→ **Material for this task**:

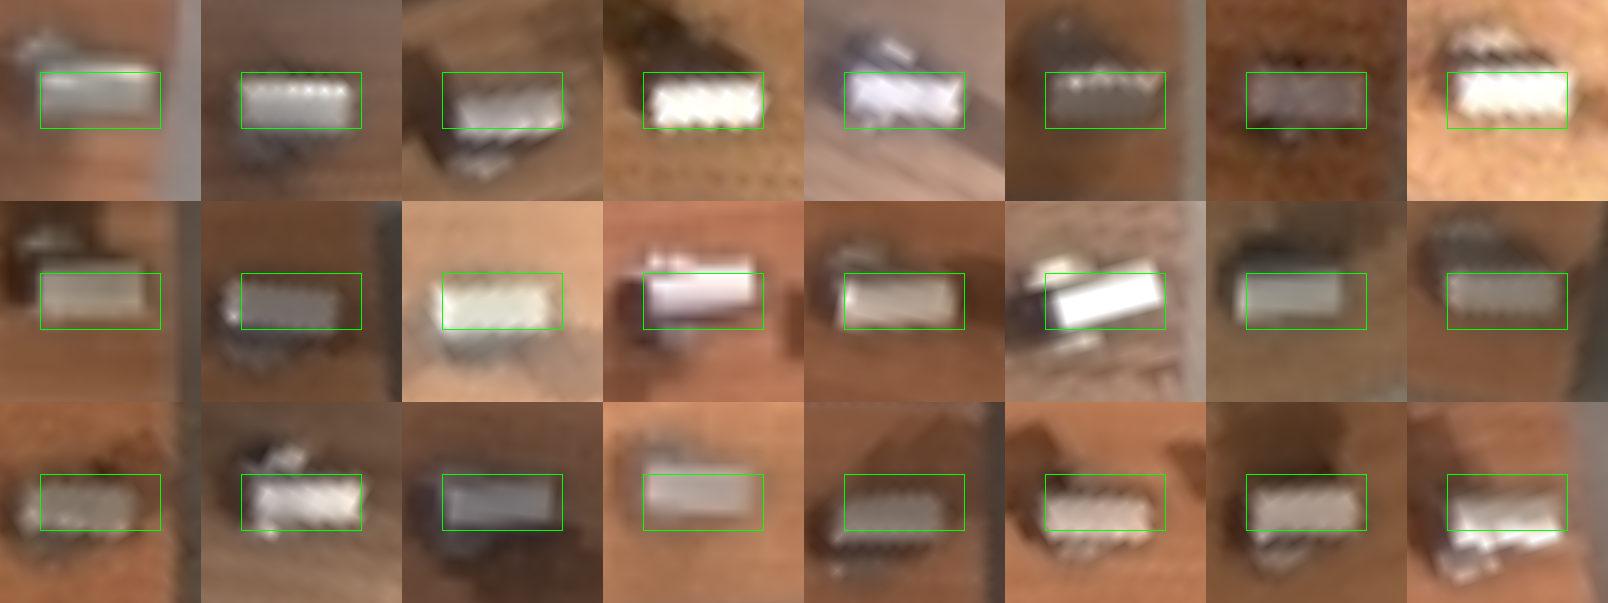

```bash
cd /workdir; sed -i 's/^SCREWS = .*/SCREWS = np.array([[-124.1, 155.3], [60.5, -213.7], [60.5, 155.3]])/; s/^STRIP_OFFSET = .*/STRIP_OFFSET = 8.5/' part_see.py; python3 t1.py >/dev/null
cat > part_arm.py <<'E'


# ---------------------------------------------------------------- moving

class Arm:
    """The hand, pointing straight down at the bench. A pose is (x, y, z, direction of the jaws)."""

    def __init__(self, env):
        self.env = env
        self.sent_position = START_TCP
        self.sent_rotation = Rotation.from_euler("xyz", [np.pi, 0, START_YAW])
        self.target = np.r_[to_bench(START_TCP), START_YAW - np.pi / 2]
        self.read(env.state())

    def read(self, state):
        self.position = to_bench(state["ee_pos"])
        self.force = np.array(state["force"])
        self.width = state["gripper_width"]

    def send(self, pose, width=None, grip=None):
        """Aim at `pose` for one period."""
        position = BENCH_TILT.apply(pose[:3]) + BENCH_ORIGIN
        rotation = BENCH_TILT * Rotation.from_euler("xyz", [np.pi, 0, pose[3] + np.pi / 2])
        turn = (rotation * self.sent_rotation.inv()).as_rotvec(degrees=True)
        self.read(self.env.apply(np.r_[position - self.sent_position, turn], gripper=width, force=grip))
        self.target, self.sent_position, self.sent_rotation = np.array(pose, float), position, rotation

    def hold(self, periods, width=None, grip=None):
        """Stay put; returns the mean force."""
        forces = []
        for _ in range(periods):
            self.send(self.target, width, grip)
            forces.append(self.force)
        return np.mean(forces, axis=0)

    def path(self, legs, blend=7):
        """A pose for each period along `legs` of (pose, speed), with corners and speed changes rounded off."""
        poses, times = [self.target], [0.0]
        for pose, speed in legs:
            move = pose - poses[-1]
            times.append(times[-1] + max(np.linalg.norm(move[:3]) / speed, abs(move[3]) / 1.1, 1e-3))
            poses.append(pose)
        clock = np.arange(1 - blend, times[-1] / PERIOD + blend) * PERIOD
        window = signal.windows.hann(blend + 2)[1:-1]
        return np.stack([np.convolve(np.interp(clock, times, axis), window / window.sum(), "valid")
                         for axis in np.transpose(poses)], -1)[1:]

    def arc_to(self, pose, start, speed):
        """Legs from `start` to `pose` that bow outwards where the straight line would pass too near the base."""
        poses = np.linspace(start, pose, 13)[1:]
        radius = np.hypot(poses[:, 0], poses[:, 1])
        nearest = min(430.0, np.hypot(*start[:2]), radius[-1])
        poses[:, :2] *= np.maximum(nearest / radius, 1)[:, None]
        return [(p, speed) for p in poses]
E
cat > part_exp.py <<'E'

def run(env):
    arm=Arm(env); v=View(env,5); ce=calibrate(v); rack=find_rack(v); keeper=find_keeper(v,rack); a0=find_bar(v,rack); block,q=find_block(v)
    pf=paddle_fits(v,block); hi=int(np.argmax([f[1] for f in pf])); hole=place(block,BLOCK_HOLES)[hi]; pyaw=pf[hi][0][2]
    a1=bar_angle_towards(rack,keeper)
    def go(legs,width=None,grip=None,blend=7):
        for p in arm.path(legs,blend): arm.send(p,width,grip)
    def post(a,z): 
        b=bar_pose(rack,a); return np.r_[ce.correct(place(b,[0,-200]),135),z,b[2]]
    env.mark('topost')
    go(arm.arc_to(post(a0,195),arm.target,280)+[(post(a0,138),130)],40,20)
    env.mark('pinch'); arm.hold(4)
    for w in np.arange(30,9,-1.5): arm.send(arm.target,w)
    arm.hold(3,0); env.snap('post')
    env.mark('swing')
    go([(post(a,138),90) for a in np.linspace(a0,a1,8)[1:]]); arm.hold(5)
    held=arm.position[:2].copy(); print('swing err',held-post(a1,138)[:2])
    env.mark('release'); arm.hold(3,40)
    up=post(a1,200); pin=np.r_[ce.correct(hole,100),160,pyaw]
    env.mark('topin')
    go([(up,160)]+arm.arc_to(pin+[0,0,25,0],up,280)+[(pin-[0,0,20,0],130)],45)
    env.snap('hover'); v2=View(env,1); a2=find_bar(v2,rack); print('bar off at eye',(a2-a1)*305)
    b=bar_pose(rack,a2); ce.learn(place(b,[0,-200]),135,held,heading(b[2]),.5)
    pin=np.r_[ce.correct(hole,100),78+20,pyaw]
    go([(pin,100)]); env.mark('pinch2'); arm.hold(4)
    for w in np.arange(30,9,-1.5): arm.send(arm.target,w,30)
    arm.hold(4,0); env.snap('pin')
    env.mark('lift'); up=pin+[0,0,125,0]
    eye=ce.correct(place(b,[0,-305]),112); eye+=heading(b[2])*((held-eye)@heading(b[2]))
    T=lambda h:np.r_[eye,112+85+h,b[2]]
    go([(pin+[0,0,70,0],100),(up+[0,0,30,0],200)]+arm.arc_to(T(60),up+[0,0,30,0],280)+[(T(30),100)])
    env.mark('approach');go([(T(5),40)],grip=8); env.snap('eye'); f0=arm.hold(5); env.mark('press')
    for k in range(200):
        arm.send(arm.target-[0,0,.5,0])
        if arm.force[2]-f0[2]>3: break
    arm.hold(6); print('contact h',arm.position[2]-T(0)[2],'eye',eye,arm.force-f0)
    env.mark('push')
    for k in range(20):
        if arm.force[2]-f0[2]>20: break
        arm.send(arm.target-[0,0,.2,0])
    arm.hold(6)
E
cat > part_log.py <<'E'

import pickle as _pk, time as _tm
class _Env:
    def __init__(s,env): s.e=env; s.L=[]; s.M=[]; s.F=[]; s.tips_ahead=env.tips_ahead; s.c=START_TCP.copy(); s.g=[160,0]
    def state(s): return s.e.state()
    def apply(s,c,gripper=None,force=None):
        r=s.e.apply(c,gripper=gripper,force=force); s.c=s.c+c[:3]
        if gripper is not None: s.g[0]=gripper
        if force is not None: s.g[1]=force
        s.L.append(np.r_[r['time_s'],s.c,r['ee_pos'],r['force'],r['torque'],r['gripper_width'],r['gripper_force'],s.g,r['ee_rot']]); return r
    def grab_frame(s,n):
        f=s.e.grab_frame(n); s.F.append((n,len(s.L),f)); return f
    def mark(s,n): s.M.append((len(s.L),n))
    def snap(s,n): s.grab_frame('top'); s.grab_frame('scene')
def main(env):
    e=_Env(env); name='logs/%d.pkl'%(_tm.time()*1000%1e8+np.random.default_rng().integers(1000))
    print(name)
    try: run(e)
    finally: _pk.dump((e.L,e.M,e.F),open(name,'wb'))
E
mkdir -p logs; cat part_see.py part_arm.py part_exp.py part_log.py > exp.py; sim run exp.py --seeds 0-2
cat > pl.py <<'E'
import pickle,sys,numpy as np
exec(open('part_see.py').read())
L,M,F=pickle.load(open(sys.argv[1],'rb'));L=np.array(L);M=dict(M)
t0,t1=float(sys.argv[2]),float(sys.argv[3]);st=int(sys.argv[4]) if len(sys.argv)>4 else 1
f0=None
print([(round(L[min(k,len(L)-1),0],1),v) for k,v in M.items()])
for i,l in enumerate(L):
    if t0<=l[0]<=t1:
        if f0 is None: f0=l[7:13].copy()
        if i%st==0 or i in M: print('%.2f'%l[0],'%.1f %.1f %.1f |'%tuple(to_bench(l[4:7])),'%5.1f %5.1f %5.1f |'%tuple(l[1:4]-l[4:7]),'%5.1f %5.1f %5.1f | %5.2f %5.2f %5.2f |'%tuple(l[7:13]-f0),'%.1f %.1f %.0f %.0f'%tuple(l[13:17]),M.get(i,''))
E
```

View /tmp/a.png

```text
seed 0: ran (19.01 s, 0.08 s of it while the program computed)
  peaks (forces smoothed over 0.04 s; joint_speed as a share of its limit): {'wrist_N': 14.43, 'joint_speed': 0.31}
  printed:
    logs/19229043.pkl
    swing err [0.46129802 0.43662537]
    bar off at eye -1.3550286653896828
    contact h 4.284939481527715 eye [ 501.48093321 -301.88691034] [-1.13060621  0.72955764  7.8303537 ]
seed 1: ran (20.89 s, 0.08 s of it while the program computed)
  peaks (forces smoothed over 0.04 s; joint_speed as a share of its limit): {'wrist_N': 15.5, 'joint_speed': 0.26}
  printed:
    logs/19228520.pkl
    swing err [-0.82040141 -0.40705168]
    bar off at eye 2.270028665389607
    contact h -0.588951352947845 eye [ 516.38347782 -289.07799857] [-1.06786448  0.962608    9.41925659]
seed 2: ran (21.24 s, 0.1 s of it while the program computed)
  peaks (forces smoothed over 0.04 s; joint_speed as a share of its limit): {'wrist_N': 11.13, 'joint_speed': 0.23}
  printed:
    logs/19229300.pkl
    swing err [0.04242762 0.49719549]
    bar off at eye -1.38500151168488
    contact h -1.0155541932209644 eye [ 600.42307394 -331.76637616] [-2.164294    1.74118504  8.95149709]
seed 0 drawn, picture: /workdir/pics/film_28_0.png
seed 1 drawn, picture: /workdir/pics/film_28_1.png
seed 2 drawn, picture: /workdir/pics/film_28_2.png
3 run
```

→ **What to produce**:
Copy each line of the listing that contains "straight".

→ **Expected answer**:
    """The hand, pointing straight down at the bench. A pose is (x, y, z, direction of the jaws)."""
        """Legs from `start` to `pose` that bow outwards where the straight line would pass too near the base."""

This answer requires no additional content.